The random walk on DNA origami can be modeled as one dimensional random walk with a reflecting and an absorbing barrier (Figure 1). Tracks in the same column are grouped into rectangles, and each step is defined as walking from one rectangle to an adjacent one. We are interested in expressing the probability of reaching the walker goal as a function of the number of steps taken.

Figure 1. Modeling the random walk on DNA origami as one dimensional random walk. Cyan, markers. Blue, Track 1. Red, Track 2. White, DNA staples only. Five-pointed star, walker goal. Each step is modeled as walking from one rectangle to an adjacent one. SP 10, 22, 34 indicate different starting positions. Note that in the cases of SP22 and SP34, there are no tracks to the left of starting positions.
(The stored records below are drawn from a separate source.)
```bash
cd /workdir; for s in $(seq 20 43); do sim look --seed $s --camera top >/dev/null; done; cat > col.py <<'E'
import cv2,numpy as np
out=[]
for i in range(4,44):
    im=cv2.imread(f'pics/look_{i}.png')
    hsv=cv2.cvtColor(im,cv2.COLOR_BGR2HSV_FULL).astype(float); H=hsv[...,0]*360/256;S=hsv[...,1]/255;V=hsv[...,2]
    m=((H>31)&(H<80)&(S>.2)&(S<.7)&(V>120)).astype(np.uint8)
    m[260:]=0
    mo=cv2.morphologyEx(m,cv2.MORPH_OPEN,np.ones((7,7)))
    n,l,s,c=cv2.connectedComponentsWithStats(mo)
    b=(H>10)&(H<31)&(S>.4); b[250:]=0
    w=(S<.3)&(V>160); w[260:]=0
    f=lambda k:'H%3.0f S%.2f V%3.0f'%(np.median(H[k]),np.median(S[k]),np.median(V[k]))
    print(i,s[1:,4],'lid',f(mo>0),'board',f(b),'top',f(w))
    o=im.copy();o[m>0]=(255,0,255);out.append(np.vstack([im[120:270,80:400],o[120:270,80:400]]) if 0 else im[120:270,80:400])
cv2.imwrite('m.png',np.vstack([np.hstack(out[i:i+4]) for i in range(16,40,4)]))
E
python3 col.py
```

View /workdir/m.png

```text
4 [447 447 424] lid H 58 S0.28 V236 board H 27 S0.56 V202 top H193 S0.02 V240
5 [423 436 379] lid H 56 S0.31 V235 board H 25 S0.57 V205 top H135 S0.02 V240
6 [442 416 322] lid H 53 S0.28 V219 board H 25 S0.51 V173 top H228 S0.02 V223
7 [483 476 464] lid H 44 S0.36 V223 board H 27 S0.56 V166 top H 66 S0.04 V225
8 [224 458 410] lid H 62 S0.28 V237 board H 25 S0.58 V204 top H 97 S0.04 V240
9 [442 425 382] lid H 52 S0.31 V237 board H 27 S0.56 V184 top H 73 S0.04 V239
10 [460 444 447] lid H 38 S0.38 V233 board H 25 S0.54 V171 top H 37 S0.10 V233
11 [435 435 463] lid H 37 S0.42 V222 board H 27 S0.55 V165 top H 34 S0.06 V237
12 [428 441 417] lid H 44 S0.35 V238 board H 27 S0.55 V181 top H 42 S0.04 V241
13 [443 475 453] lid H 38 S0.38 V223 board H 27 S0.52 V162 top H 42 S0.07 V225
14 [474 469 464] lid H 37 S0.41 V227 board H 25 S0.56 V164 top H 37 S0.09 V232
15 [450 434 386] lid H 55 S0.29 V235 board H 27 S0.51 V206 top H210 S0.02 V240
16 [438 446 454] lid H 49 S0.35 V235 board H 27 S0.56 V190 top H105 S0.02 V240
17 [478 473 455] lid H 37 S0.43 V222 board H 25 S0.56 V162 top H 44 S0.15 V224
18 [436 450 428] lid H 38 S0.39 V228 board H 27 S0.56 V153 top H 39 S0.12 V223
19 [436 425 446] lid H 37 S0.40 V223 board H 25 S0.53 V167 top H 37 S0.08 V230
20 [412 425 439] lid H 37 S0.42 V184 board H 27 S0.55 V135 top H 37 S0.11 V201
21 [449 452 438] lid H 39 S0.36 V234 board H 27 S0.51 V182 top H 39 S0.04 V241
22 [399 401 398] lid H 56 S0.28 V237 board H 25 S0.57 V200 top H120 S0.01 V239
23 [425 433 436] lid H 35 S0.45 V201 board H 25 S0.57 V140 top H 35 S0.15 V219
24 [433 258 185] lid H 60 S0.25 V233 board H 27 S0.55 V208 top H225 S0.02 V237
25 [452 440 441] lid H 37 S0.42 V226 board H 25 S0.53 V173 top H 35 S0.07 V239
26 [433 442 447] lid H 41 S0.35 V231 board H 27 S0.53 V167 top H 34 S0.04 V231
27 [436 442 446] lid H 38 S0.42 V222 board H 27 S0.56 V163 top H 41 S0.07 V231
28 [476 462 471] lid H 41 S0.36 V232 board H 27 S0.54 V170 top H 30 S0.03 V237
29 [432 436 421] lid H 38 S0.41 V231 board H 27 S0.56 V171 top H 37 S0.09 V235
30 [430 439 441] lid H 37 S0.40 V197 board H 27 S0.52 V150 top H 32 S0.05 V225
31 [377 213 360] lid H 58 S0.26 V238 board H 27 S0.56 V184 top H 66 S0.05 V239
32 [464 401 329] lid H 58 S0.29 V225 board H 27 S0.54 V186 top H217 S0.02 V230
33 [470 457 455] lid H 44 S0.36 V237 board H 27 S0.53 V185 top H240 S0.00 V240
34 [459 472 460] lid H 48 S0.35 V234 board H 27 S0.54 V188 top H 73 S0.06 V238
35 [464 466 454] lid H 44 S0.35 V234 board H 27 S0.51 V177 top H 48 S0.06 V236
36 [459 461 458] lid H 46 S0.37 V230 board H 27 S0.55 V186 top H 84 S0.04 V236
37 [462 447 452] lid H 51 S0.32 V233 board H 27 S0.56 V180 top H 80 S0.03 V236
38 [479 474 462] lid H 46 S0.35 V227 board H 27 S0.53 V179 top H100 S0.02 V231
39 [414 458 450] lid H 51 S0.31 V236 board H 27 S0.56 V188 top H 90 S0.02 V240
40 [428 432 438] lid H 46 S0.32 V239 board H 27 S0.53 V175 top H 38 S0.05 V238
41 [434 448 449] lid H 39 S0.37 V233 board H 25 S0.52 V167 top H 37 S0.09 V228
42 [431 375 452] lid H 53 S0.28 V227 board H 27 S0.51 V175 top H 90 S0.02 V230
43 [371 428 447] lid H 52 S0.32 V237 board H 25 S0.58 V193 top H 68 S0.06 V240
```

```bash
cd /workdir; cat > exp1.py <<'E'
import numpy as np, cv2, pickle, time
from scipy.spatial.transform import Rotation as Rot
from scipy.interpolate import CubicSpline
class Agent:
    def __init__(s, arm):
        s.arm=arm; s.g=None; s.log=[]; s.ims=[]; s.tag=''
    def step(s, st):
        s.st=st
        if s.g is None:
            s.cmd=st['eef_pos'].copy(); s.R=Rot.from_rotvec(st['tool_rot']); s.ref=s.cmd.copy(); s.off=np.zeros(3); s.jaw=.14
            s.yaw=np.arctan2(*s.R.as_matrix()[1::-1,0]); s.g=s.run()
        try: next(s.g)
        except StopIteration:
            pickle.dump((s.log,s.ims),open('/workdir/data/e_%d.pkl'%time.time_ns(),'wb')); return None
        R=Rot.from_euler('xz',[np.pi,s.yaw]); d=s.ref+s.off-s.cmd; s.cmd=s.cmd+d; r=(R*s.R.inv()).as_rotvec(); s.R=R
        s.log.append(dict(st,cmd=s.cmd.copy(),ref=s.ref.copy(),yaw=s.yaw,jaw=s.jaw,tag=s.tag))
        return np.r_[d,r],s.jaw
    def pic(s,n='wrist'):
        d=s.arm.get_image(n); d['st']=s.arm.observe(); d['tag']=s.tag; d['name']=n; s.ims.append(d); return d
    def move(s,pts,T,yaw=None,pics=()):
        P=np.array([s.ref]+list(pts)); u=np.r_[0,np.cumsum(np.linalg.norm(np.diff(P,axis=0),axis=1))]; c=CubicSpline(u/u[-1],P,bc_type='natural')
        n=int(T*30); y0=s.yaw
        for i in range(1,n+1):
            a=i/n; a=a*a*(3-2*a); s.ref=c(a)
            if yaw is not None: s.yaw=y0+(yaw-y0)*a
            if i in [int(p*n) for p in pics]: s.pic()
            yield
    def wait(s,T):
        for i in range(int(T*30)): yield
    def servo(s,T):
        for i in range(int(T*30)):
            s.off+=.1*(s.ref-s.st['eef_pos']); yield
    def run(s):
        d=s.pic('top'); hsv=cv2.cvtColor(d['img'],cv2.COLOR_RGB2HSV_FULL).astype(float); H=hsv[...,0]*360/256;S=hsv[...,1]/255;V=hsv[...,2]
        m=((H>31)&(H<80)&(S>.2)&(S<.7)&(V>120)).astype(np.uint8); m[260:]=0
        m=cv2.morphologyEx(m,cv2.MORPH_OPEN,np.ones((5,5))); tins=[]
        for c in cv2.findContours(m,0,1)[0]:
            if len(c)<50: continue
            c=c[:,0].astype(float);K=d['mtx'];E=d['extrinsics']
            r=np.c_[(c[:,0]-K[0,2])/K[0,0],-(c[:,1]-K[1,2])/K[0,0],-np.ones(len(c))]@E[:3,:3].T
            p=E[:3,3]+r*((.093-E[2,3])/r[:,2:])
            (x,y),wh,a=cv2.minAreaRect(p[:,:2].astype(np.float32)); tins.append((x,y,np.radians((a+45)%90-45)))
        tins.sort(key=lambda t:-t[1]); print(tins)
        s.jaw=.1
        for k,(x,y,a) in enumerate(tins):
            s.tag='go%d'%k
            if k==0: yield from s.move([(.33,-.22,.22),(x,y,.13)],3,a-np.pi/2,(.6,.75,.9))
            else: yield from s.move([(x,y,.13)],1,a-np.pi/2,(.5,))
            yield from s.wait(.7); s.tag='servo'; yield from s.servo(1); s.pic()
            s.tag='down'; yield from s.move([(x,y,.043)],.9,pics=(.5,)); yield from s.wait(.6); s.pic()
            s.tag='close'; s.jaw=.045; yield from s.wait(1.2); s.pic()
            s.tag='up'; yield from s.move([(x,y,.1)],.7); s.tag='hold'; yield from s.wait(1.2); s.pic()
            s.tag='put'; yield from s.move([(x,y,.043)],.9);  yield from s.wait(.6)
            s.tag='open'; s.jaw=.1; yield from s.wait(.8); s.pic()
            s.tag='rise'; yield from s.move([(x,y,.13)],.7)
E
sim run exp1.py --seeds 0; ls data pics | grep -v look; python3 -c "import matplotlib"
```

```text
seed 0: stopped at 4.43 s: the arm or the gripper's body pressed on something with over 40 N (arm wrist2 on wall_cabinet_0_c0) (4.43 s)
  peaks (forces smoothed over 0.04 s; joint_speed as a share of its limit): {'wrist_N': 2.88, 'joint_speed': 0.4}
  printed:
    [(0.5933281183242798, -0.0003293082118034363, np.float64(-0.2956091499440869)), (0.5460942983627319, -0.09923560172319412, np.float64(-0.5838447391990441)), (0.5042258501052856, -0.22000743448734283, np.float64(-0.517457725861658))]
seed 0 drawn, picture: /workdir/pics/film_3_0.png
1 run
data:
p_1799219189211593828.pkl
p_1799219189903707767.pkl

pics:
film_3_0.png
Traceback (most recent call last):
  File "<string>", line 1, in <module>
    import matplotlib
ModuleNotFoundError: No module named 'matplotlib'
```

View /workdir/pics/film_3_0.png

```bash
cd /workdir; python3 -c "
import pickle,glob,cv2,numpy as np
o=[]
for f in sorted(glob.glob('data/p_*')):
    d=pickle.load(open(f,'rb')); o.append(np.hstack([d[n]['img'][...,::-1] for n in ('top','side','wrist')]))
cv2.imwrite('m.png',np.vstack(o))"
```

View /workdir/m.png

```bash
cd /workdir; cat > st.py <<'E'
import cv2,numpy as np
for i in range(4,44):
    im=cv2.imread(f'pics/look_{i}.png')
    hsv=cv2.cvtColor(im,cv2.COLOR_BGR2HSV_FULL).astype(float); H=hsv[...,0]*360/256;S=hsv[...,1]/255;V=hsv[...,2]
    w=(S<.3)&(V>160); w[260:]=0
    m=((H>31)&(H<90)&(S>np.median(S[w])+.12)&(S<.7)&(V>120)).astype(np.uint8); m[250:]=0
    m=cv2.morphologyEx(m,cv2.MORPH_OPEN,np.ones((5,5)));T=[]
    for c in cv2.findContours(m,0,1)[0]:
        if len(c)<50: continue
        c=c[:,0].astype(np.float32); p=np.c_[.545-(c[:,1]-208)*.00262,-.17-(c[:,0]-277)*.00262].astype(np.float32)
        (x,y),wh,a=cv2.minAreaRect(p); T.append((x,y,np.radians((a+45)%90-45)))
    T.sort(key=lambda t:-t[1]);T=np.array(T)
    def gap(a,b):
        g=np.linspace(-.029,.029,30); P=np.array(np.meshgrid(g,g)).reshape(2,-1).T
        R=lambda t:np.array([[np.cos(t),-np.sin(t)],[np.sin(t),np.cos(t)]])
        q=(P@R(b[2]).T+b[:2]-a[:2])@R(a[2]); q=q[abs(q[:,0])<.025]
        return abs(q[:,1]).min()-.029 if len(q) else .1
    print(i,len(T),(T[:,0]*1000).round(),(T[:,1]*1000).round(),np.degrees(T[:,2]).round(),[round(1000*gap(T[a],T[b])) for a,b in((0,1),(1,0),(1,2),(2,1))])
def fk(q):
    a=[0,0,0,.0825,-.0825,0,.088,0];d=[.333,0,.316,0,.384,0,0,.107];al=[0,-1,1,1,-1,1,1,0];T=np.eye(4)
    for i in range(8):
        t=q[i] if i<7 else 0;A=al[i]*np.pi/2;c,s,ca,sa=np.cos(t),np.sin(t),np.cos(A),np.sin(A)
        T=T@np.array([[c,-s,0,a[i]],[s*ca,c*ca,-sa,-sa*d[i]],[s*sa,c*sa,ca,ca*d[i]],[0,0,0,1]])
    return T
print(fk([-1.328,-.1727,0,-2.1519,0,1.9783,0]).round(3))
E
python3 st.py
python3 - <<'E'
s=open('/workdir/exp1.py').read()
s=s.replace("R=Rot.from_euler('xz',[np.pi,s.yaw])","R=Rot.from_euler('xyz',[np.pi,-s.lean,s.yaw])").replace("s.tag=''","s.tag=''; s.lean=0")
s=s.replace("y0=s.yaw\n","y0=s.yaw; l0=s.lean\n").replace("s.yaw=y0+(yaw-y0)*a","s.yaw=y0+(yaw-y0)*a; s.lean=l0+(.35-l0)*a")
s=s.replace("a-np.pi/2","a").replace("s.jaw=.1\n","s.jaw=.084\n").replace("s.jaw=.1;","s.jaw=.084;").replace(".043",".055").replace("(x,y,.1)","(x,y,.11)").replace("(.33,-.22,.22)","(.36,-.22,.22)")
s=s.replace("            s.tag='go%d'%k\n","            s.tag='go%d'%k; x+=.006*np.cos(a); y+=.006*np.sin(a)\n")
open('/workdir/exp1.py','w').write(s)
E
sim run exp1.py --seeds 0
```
Consider a random walk on a line segment with N+1 sites denoted by integers (0,1,2, … , N) (Figure 2). The walker starts random walk at site i, 0 < i ≤ N. Let p be the probability for the walker to move one segment to the left, q be the probability for the walker to move one segment to the right. The probability for the walker to stay at a particular site for the next unit time is thus r = 1 – p – q. When the walker reaches site N, the partially reflecting barrier, it has a probability of β to be reflected back to site N – 1, and a probability of α = 1 – β to stay at site N in the next unit time. When reaching site 0, the absorbing barrier, it stays there for 100% probability and the random walk ends.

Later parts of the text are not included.